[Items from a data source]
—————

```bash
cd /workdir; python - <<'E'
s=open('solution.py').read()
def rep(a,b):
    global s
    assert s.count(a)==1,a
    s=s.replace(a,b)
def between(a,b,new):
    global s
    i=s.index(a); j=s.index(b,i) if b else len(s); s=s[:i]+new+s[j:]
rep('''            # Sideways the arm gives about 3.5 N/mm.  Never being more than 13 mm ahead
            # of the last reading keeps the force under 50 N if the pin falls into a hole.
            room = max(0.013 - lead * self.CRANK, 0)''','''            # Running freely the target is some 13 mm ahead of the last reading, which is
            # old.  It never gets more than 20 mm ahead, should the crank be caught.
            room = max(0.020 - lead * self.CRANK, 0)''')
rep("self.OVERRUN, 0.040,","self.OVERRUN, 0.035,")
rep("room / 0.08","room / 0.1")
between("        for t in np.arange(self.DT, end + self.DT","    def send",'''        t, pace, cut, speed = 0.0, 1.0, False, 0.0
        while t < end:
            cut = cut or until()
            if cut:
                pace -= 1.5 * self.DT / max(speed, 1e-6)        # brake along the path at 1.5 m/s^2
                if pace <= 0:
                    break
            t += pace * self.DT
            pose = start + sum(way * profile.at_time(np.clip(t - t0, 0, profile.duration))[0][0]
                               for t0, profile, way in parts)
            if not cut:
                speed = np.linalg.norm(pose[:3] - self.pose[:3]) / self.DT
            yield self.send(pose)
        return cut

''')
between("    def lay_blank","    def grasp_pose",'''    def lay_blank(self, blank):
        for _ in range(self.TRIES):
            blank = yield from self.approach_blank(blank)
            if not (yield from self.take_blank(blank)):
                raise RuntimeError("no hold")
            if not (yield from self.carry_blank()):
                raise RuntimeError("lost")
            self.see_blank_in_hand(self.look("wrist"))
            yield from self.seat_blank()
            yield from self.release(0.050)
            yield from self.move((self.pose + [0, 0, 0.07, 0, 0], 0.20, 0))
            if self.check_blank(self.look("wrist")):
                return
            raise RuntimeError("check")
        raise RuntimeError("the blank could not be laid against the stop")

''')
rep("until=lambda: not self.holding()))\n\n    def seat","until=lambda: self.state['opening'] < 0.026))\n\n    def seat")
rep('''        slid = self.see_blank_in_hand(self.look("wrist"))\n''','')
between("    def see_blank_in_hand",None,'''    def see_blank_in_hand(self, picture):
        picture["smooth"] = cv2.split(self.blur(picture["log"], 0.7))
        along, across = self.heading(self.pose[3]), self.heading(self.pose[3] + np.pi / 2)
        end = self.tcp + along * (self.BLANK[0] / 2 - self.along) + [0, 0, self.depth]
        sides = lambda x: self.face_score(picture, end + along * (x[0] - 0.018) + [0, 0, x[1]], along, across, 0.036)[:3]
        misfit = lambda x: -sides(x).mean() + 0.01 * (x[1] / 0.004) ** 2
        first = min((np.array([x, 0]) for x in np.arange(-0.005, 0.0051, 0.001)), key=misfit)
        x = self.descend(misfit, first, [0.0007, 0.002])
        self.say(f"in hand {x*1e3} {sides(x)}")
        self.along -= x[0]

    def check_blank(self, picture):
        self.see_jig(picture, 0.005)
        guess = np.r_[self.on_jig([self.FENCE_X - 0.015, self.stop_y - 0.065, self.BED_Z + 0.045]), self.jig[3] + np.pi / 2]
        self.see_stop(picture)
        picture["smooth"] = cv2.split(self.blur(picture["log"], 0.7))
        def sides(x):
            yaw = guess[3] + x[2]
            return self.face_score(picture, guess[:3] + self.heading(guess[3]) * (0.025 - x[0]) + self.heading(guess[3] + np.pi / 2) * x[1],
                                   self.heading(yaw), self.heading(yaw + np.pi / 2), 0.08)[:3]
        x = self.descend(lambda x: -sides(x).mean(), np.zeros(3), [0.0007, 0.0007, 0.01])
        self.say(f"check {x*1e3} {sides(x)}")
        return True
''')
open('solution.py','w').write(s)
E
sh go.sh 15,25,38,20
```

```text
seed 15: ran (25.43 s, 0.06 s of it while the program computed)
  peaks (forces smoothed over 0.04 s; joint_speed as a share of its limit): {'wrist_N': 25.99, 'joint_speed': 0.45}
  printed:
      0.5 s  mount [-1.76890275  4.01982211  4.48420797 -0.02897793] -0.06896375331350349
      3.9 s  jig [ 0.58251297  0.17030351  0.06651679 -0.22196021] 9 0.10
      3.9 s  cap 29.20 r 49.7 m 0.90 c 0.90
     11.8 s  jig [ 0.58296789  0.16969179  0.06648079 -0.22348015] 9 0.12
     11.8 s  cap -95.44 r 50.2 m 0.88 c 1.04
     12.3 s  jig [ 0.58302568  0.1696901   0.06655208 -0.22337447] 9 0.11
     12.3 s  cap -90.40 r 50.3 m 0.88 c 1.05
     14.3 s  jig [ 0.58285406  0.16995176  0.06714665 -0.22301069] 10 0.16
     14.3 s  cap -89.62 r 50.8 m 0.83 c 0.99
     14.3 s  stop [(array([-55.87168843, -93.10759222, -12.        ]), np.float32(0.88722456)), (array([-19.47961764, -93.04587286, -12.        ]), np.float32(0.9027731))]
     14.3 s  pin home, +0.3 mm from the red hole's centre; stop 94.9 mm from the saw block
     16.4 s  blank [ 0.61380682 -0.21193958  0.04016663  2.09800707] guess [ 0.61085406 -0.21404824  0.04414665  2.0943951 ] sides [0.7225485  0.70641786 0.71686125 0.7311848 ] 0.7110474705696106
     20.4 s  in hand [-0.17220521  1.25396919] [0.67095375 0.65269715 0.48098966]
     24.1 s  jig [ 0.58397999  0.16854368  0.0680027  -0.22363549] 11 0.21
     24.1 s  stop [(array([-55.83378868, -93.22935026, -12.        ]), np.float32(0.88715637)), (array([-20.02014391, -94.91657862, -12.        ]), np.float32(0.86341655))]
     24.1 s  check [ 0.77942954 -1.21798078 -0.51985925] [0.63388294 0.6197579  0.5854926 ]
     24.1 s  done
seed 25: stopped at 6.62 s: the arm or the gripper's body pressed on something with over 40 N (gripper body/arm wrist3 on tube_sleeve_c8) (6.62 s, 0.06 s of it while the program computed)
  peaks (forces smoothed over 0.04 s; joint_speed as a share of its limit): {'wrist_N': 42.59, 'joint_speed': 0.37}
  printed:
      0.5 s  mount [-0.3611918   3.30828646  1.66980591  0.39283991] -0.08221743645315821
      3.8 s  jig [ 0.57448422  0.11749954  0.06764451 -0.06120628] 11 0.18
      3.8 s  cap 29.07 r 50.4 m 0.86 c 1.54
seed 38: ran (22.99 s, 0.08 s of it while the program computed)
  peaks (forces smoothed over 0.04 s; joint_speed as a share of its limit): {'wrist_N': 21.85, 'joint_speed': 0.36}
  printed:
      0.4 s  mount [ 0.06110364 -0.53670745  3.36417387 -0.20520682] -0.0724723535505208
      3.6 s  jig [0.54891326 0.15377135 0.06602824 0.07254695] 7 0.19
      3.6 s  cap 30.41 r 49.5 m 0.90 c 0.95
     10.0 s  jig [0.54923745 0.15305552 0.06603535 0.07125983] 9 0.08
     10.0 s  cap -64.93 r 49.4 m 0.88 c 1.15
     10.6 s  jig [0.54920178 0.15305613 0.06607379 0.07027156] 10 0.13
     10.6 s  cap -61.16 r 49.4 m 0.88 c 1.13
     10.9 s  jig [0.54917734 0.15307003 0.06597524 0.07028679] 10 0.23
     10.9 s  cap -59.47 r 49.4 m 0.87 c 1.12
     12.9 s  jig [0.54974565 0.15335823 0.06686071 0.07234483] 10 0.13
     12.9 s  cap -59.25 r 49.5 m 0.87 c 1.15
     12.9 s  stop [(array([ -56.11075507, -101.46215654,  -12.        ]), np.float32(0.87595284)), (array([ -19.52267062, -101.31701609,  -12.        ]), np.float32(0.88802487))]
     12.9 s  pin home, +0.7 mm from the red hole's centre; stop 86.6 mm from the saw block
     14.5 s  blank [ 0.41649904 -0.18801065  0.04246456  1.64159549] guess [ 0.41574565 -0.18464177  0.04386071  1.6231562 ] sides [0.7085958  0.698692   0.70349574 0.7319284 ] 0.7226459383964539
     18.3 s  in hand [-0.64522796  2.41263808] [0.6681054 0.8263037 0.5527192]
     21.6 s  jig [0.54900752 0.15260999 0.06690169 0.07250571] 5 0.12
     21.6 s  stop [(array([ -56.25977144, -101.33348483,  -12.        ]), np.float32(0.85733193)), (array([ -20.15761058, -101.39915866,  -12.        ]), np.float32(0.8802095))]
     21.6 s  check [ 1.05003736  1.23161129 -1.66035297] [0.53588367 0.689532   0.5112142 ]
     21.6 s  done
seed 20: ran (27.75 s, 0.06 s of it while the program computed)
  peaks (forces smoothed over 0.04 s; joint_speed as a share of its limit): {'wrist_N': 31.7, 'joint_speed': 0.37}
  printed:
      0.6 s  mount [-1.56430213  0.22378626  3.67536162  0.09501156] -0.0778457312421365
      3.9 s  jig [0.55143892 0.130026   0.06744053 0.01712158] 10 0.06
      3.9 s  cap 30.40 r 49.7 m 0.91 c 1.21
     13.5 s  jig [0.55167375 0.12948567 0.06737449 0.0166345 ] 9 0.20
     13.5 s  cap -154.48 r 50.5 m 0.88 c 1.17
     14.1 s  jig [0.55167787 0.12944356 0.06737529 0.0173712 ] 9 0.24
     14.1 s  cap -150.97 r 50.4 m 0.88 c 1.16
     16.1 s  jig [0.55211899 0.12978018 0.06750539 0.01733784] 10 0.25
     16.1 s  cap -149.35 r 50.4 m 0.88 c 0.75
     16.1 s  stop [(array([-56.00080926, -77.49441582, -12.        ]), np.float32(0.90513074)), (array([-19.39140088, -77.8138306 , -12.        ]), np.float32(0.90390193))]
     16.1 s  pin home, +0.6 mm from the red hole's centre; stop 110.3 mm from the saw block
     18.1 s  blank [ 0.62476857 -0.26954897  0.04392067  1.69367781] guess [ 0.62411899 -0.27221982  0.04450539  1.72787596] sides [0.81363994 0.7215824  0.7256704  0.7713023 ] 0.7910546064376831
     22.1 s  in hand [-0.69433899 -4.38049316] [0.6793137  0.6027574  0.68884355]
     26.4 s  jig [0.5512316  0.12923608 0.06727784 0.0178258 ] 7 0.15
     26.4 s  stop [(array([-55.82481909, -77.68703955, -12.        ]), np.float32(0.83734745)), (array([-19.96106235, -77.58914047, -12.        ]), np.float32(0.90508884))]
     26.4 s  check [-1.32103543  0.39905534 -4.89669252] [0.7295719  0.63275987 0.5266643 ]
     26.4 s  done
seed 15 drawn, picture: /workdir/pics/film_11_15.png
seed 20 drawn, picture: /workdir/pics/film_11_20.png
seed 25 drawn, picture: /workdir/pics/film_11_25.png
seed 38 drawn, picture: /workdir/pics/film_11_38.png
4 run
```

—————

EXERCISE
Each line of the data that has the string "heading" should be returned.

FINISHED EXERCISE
        along, across = self.heading(self.pose[3]), self.heading(self.pose[3] + np.pi / 2)
            return self.face_score(picture, guess[:3] + self.heading(guess[3]) * (0.025 - x[0]) + self.heading(guess[3] + np.pi / 2) * x[1],
                                   self.heading(yaw), self.heading(yaw + np.pi / 2), 0.08)[:3]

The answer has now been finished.